Distinguishing between disorders of consciousness is a particularly vexing problem for patients and their families. Minimally conscious state — in which patients inconsistently demonstrate awareness by tracking objects or people with their eyes, following simple instructions and communicating using gestures, individual words or phrases — is distinct from vegetative state, in which patients lack awareness but may open and close their eyes. Yet some 41 percent of people deemed to be in a persistent vegetative state may actually have some awareness, according to a 2009 study in BMC Neurology. Some 10 percent of them ultimately improve. And an overwhelming majority of patients whose state of consciousness is unclear — 89 percent — also are minimally conscious, the study found, underscoring the relationship between patients being accurately diagnosed and getting better.
But because of limited diagnostic codes for consciousness disorders and lack of expertise around how to treat them, patients have constrained access to rehabilitation and assessments of their consciousness, Schiff says. In addition, over 95 percent of government funding of brain-injury research supports inquiries into mild injuries, such as concussion. As a result, those who are in custodial care because they are presumed to be beyond help and may actually benefit from rehabilitation are not the subject of many studies, Schiff says.

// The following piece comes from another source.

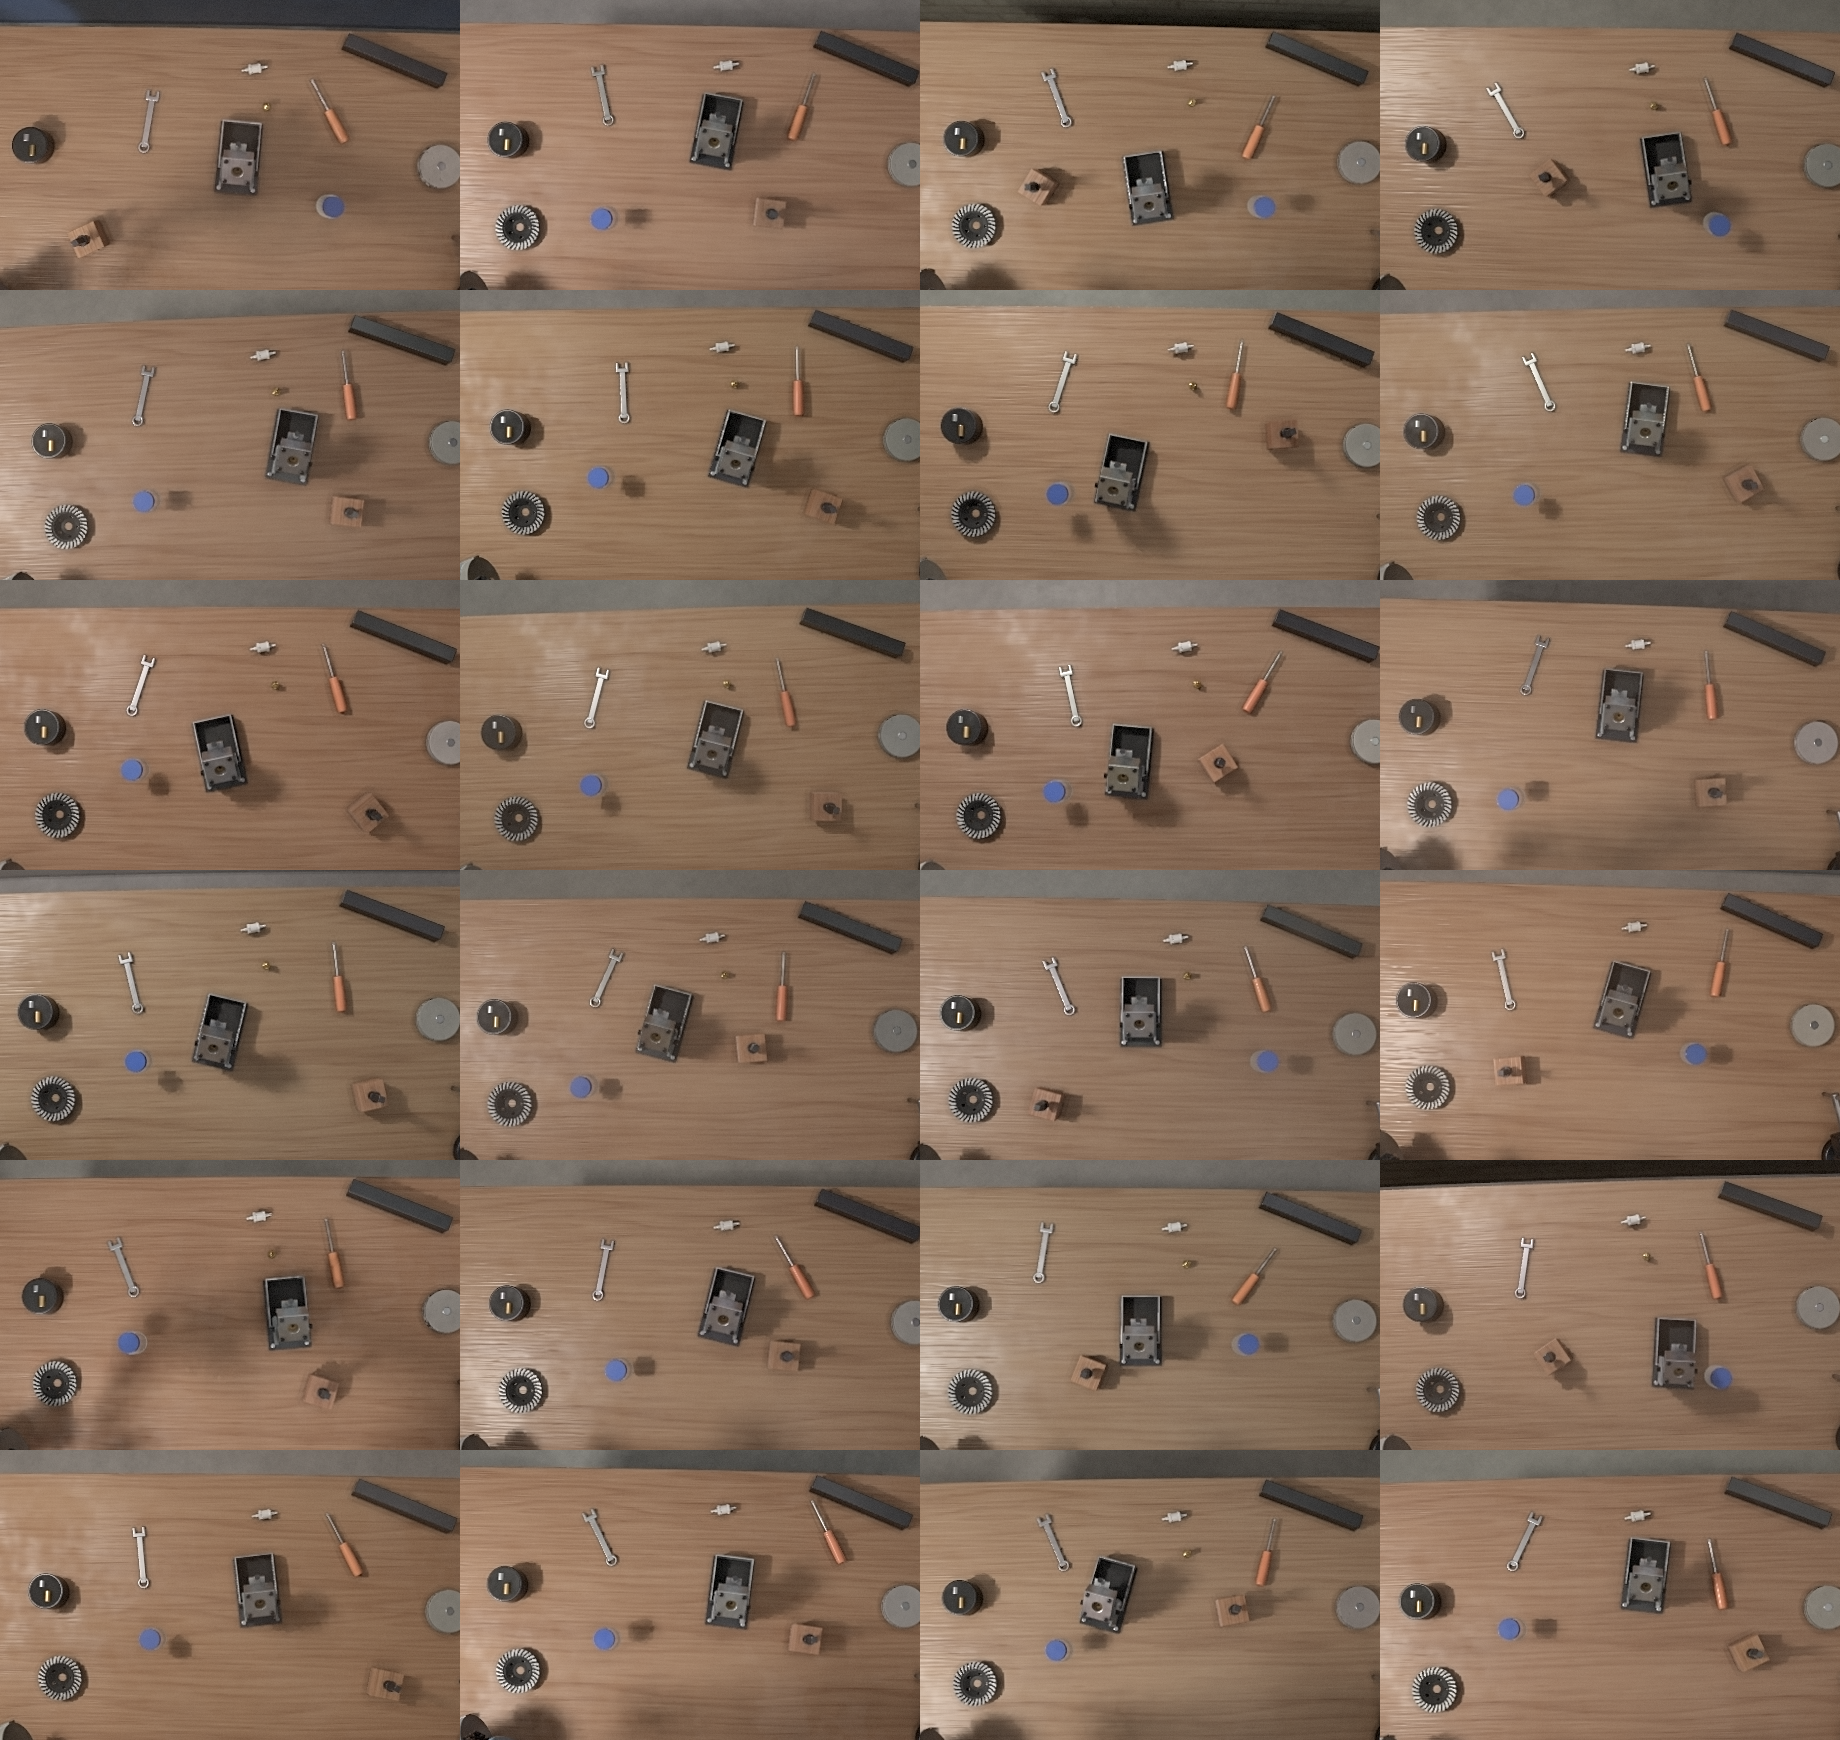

"We see them at the end-of-life care spectrum, and it means they don't receive the care they need," says Dr. Joseph Fins, chief of the Division of Medical Ethics and the E. William Davis, Jr., M.D. Professor of Medical Ethics, who will study how best to translate the ethical aspects of the research to patients and policymakers. "We try to overcome the presumption of futility, the disqualification from the best of medicine, and reconfigure research ethics so that if we make discoveries, patients and families will benefit from them.
"We need to recognize people's consciousness — that it is a civil right," adds Fins, whose upcoming book on the issue, "Rights Come to Mind: Brain Injury, Ethics & The Struggle for Consciousness," will be published next year by Cambridge University Press. "It's the next wave of the disabilities-rights movement."

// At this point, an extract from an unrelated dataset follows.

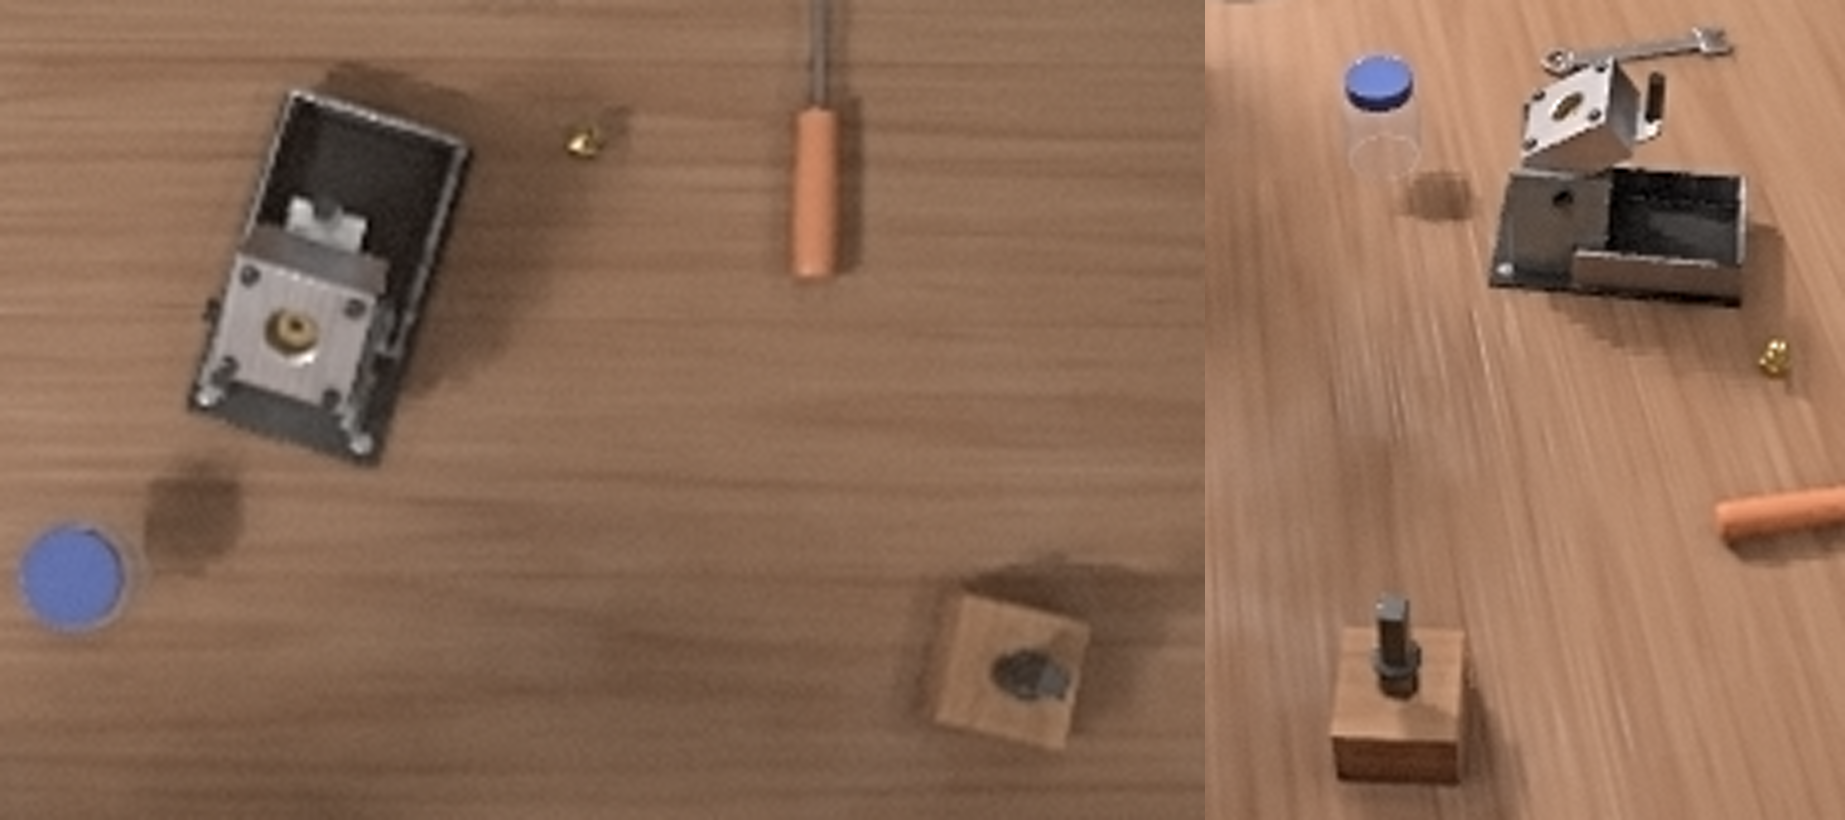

Schiff is a leading figure in the study and treatment of consciousness disorders. Along with other scientists who are part of the study supported by the McDonnell Foundation, Schiff pioneered the use of deep-brain stimulation to help some brain-injured patients regain the ability to speak and eat. This new study, which brings together leading research teams from the United States, England, France, Belgium, Canada and Israel, is a unique collaborative aimed at sharing knowledge, expertise and data. It will include the creation of an open-source database of measurements of both healthy and consciousness-disordered people, part of an increased use by physicians of computational and mathematical tools to improve health care and better understand complex systems, be they neurons or patients.
"There is no middle ground here and much is at stake," says Susan Fitzpatrick, vice president of the McDonnell Foundation. "Science must get it right if we want to both advance our understanding of how the brain works and serve the needs of the most vulnerable population of patients and their loved ones. The collaborative effort centered at Weill Cornell has the intellectual firepower and the clinical compassion needed to tackle this difficult work."